The failure to issue timely warnings of the cyclone has been heavily criticised, including by Laura Bush, the wife of the US president. However, according to Dieter Schiessl, director of the World Meteorological Organisation’s disaster risk reduction unit, Burmese authorities began issuing warnings six days before the cyclone hit. The information, which was based on data from the international body, accurately predicted the cyclone’s movements and wind speeds. “The storm surge was the major cause of the disaster,” Schiessl explained.
To predict the likelihood of such surges, specialised radar is required, which Burma does not have. Just as none of the major powers had offered to build a tsunami warning system for the Indian Ocean prior to the 2004 disaster, only now is the World Meteorological Organisation proposing to construct a suitable radar system—if the funds can be found.
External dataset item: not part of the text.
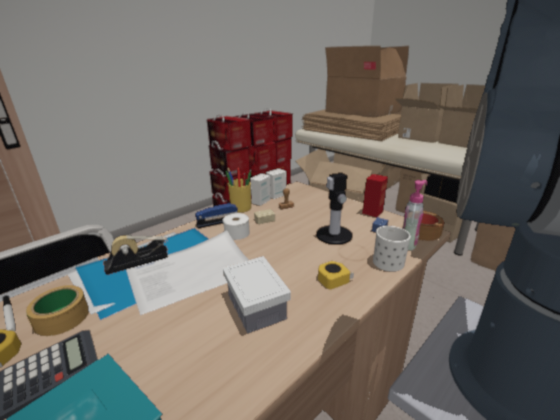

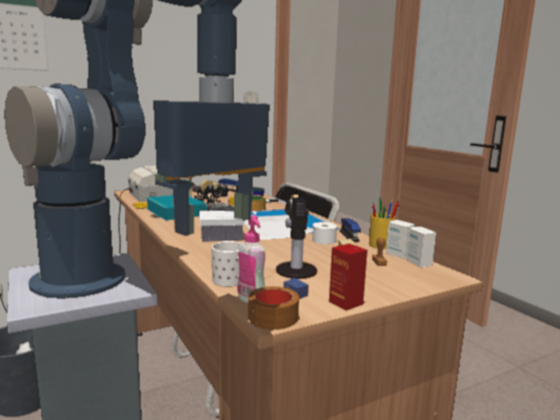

The Bush administration, which has offered a pitiful $3 million in aid to Burma, has certainly not offered to pay the bill.
In an extraordinary outburst, ABC correspondent Peter Lloyd lashed out yesterday at the junta’s failure to have forklifts at Rangoon airport to offload aid from a Thai military aircraft. “It’s at that very elementary level that infrastructure in Burma because of years of disgraceful behaviour by the regime has left this country bankrupt of the kind of infrastructure it needs to respond to a crisis on this level,” he proclaimed.
The junta is undoubtedly guilty of many crimes, including the failure to adequately provide for the elementary needs of the Burmese people. But it is the height of hypocrisy to single out of Burma for condemnation when the similar issues could be raised of the Bush administration, for instance, over its appalling mishandling of the Hurricane Katrina disaster. Moreover, in the case of Burma, the US and its European allies have maintained an economic blockade, which has certainly contributed to the country’s continuing economic backwardness.
The current push for an international intervention into Burma is motivated by the same political agendas that lie behind the blockade—to oust the junta and replace it with a regime more sympathetic to US and European economic and strategic interests. The fate of the Burmese people is the last consideration in these political calculations.